Riggs contacted Sergeant Brown, the officer in charge of the May 31, 2010 homicide of Megan Kreuzer. After some conversations between defense counsel, Riggs, and Brown, it was confirmed that defendant was claiming to have witnessed Kreuzer's homicide. After verifying that defendant still wanted to talk, defense counsel contacted Riggs again and reconfirmed that anything defendant said in the interview would not be used against him. Riggs then instructed Brown to meet with defendant to see what he knew about the Kreuzer homicide and to get a statement if possible.

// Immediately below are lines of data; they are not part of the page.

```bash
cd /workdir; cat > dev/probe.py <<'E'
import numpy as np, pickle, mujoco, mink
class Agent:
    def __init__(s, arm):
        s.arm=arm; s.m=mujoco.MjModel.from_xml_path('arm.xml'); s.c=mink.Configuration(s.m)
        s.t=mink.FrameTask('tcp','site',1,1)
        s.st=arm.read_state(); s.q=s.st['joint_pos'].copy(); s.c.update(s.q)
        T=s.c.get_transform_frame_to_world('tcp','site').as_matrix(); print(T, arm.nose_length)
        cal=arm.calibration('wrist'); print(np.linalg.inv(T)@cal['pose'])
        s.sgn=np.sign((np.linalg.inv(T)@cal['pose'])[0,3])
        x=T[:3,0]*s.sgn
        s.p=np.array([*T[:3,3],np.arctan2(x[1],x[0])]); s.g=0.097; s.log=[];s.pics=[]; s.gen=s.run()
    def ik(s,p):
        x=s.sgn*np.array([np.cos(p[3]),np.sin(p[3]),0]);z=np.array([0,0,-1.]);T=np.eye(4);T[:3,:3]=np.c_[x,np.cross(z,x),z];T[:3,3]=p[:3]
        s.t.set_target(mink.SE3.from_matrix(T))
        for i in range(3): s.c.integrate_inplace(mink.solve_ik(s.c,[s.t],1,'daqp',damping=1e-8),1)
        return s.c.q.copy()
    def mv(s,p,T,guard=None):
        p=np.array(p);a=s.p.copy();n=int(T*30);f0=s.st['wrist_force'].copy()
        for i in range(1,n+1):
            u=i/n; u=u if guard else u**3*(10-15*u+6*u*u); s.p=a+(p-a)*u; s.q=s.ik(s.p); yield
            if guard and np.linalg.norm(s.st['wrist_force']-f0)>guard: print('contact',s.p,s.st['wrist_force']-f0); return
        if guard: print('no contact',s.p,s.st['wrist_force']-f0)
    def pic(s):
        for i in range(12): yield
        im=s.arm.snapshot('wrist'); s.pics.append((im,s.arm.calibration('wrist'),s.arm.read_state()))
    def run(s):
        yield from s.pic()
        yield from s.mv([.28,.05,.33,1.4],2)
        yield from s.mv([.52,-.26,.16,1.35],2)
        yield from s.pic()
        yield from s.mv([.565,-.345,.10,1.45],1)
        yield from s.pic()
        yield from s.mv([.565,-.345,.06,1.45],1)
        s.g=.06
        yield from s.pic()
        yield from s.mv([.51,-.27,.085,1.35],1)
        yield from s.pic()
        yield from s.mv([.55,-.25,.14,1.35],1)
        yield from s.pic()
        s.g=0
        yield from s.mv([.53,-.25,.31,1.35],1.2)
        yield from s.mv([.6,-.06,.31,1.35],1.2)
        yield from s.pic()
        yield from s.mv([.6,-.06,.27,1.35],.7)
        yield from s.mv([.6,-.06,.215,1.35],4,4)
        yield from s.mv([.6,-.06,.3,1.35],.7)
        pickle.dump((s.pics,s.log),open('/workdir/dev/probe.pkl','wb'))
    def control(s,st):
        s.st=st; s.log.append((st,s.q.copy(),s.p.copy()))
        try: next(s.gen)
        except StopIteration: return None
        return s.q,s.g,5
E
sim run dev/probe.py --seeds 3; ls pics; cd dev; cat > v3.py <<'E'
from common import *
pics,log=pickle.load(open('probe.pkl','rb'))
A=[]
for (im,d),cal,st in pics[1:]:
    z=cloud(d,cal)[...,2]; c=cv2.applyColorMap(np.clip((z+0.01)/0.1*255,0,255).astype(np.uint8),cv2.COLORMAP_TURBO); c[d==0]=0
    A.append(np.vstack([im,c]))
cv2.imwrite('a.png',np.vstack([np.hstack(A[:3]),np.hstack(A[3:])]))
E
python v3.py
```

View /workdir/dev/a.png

Brown first met with defendant and defense counsel on March 15, 2011. At this meeting, Brown did not advise defendant of his Miranda rights, but subsequently explained that he told defendant that he was not a suspect in the homicide case and was not in custody for that offense because defense counsel had told Brown that defendant was just an eyewitness. Defendant gave his initial statement to Brown, and Brown told defendant that, in his view, defendant's story did not make sense. To defense counsel's surprise, defendant then implicated himself in the murder by admitting that he supplied the weapon used in the murder. Brown then told defendant that he could be charged with the homicide if he was involved, and that this charging decision was up to the prosecutor, and chastised him for not being honest with his attorney. Defendant admitted that he had not been completely truthful with defense counsel before the interview. Brown left the interrogation room so that defendant and defense counsel could talk privately. After speaking with defendant, defense counsel spoke privately with Brown, who informed defense counsel that one of the murder suspects, Jamario Mays, wanted to cooperate with police and provide information about the homicide. Brown speculated that defendant's statement might not be of much use to the prosecution if Mays was cooperative.

Brown and defense counsel returned to the interrogation room to continue the interview, and defense counsel indicated the interview should stop if defendant were to further implicate himself. Defendant then told Brown that he had received a phone call from Mays and Anthony Michael, who were looking for a gun. Defendant said he told them he had a handgun and an AK–47 assault rifle, and that they decided to buy the AK–47 from defendant. They made plans for defendant to bring the weapon over to Mays' house, and Mays, Michael, and Mays' sister were at the house when defendant arrived. Both Mays and Michael handled the rifle.

Defendant told Brown that after the sale, he left to go to a house on Dartmouth Street. At some point, he received a phone call from someone who wanted to buy crack cocaine, so he walked to a party store nearby to sell the crack. Before he left or while he was walking, defendant received a call from Mays who said that he would pay defendant a quarter pound of marijuana for the AK–47. Defendant said he would sell it for $400 and give Mays $50. Defendant continued walking to sell the crack and ran into Mays and Michael, who told defendant that they were going to rob someone. Mays showed defendant a sawed-off shotgun in his shirt sleeve but said it was not loaded. Defendant asked why they needed a weapon from him if they already had a weapon, and then observed a car pull up and Mays walk up to the passenger side. Michael approached the driver's side. Someone said “give it up,” and Michael pointed the AK–47 at the car's occupants. Then defendant heard pops and saw that shots were fired. The car sped away. Michael tried to give him the AK–47 back, but because defendant had seen a state police vehicle in the area, he refused to take it.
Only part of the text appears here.